In the most closely-watched death penalty case in years, the U.S. Supreme Court on Monday ruled 5-4(pdf) that Oklahoma can use the controversial and experimental execution drug midazolam that was behind the last year’s horrific killing of 38-year-old man Clayton Lockett—who writhed and groaned for 43 minutes before ultimately succumbing to a heart attack.

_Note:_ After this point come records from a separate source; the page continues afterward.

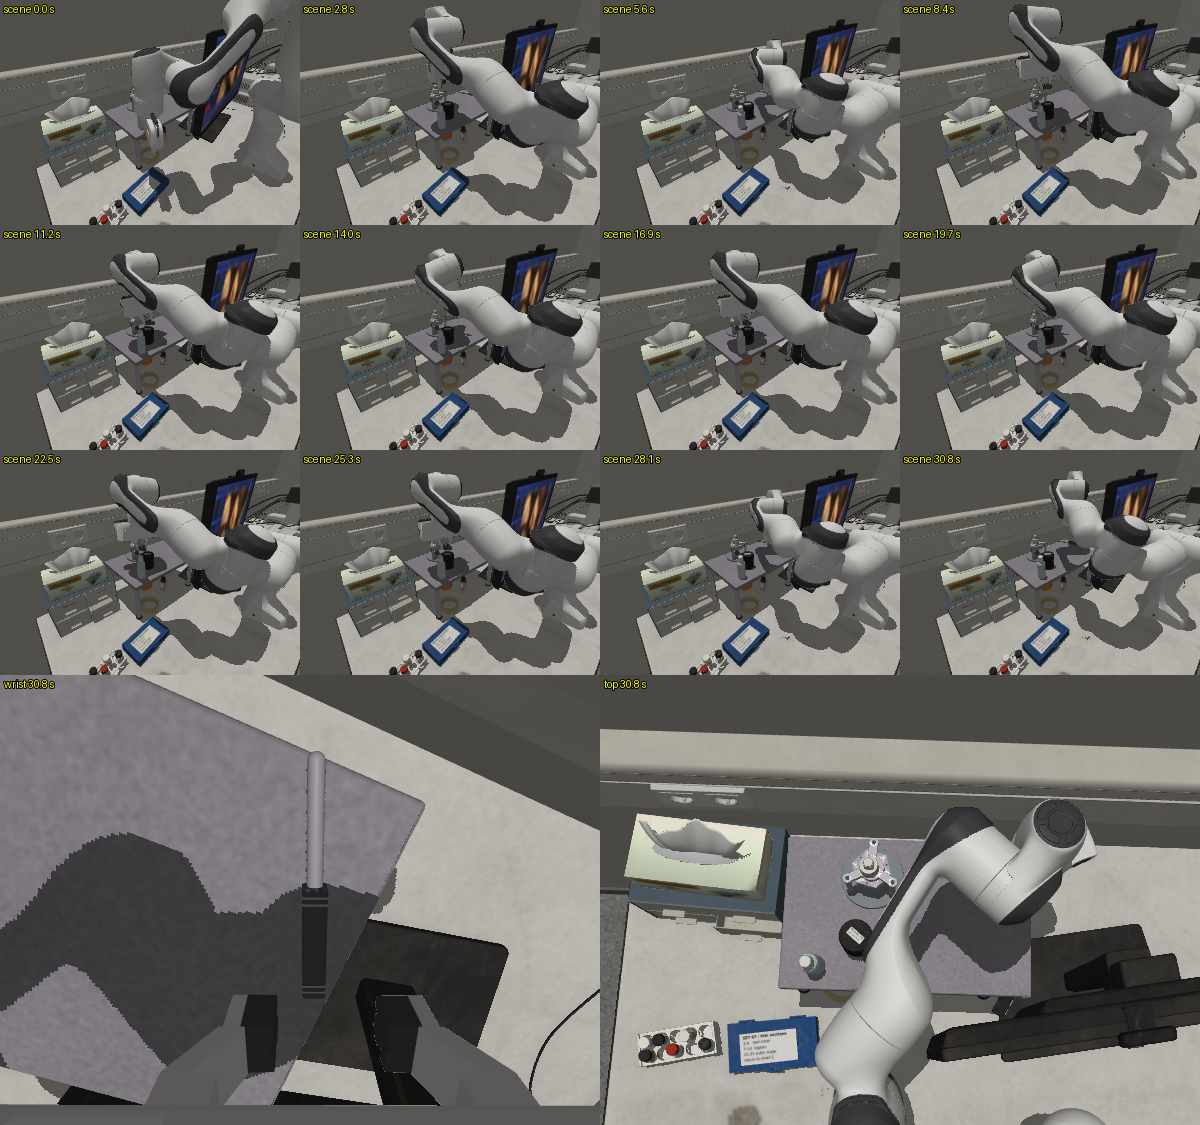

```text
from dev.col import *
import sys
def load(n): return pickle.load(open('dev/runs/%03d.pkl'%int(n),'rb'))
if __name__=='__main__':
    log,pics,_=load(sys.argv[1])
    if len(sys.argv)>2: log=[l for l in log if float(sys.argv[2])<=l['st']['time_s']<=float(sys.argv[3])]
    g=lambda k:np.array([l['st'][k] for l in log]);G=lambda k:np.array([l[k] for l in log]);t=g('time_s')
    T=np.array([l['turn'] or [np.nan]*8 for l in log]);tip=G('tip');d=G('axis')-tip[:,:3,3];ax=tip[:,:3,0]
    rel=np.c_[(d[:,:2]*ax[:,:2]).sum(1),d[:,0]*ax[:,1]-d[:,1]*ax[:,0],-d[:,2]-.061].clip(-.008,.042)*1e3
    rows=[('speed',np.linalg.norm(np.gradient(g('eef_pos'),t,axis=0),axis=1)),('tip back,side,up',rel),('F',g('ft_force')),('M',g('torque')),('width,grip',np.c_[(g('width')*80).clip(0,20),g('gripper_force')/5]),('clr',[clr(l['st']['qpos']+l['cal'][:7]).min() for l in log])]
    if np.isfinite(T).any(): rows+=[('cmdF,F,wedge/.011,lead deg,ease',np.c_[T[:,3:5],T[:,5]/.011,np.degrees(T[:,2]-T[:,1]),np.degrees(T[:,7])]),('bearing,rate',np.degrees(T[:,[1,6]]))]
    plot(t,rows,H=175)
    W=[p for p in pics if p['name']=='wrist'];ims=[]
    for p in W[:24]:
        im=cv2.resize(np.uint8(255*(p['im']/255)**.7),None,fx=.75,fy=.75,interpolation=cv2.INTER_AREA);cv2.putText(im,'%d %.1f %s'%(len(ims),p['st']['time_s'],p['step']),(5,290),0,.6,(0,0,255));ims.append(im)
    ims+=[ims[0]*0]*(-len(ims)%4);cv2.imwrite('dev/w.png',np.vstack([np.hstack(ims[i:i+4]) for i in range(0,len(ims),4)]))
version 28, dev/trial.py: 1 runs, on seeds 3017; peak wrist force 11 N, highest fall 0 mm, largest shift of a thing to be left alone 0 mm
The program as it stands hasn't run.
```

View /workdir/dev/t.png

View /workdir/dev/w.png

The decision not only gives the approval for states to use a killing method that many regard as torture, but it also amounts to an ideological defense of the death penalty itself—however cruel. Writing for the majority opinion, Justice Samuel Alito stated:
Our decisions in this area have been animated in part by the recognition that because it is settled that capital punishment is constitutional, “[i]t necessarily follows that there must be a [constitutional] means of carrying it out.” And because some risk of pain is inherent in any method of execution, we have held that the Constitution does not require the avoidance of all risk of pain. After all, while most humans wish to die a painless death, many do not have that good fortune. Holding that the Eighth Amendment demands the elimination of essentially all risk of pain would effectively outlaw the death penalty altogether.
The ruling was slammed by dissenting justices as deeply inhumane.

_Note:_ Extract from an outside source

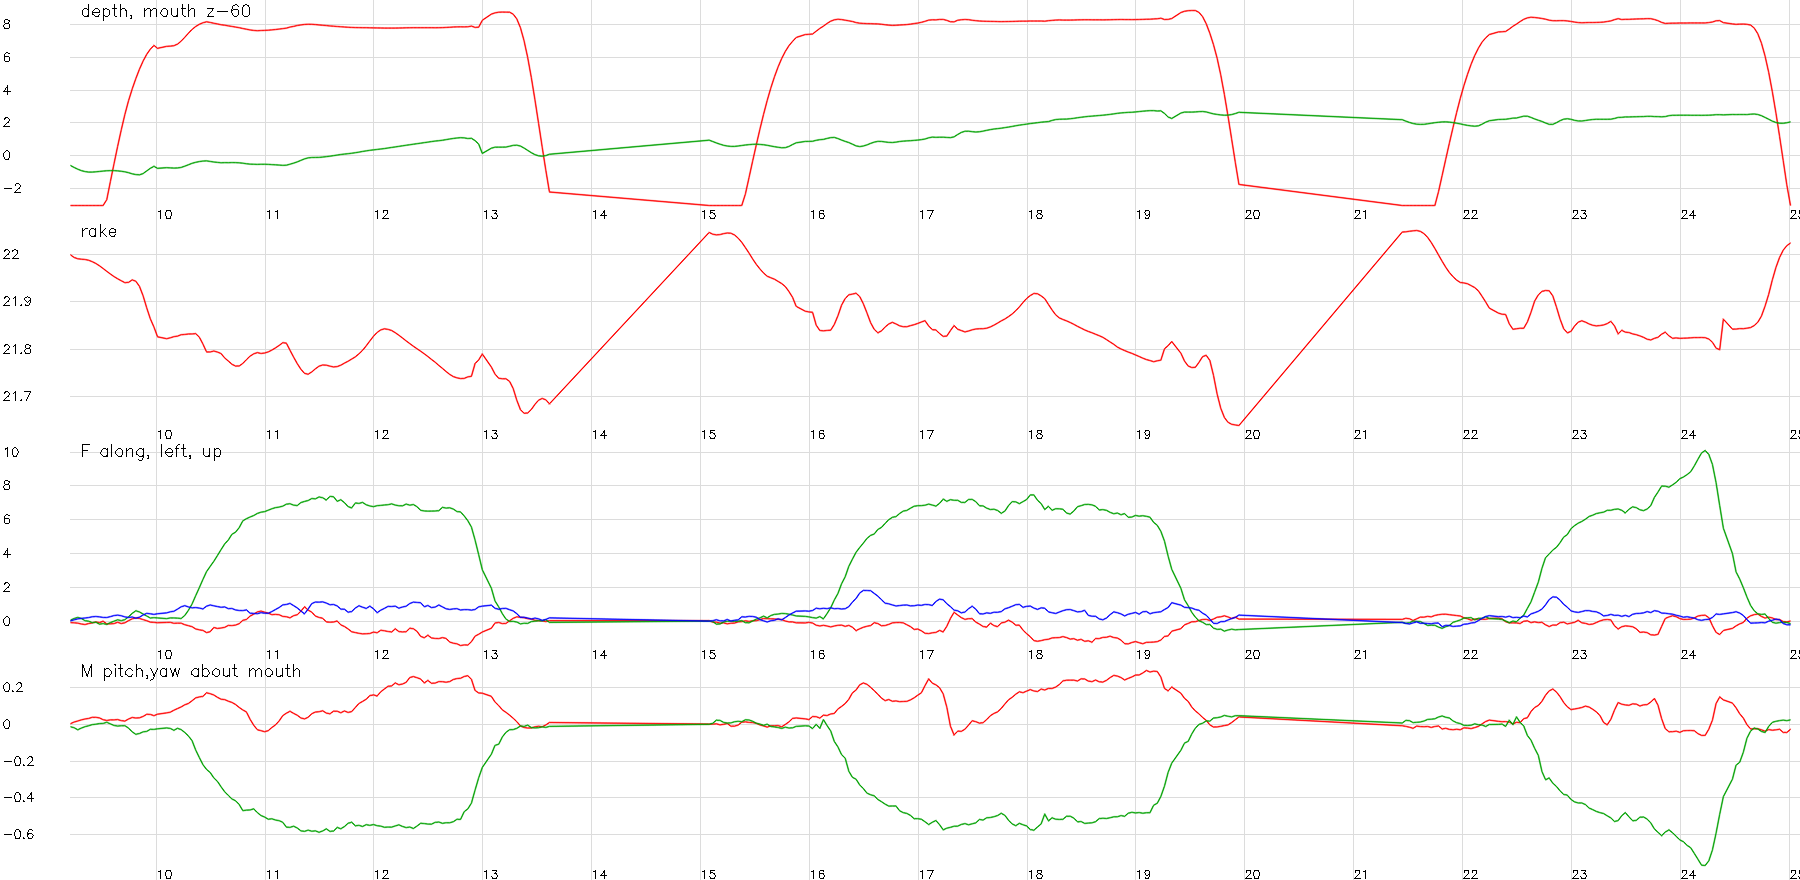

Justice Sonia Sotomayor—joined by Justices Ruth Bader Ginsburg, Stephen Breyer, and Elena Kagan—wrote that the majority decision “leaves petitioners exposed to what may well be the chemical equivalent of being burned at the stake.”
“[U]nder the Court’s new rule, it would not matter whether the State intended to use midazolam, or instead to have petitioners drawn and quartered, slowly tortured to death, or actually burned at the stake: because petitioners failed to prove the availability of sodium thiopental or pentobarbital, the State could execute them using whatever means it designated,” the dissent states.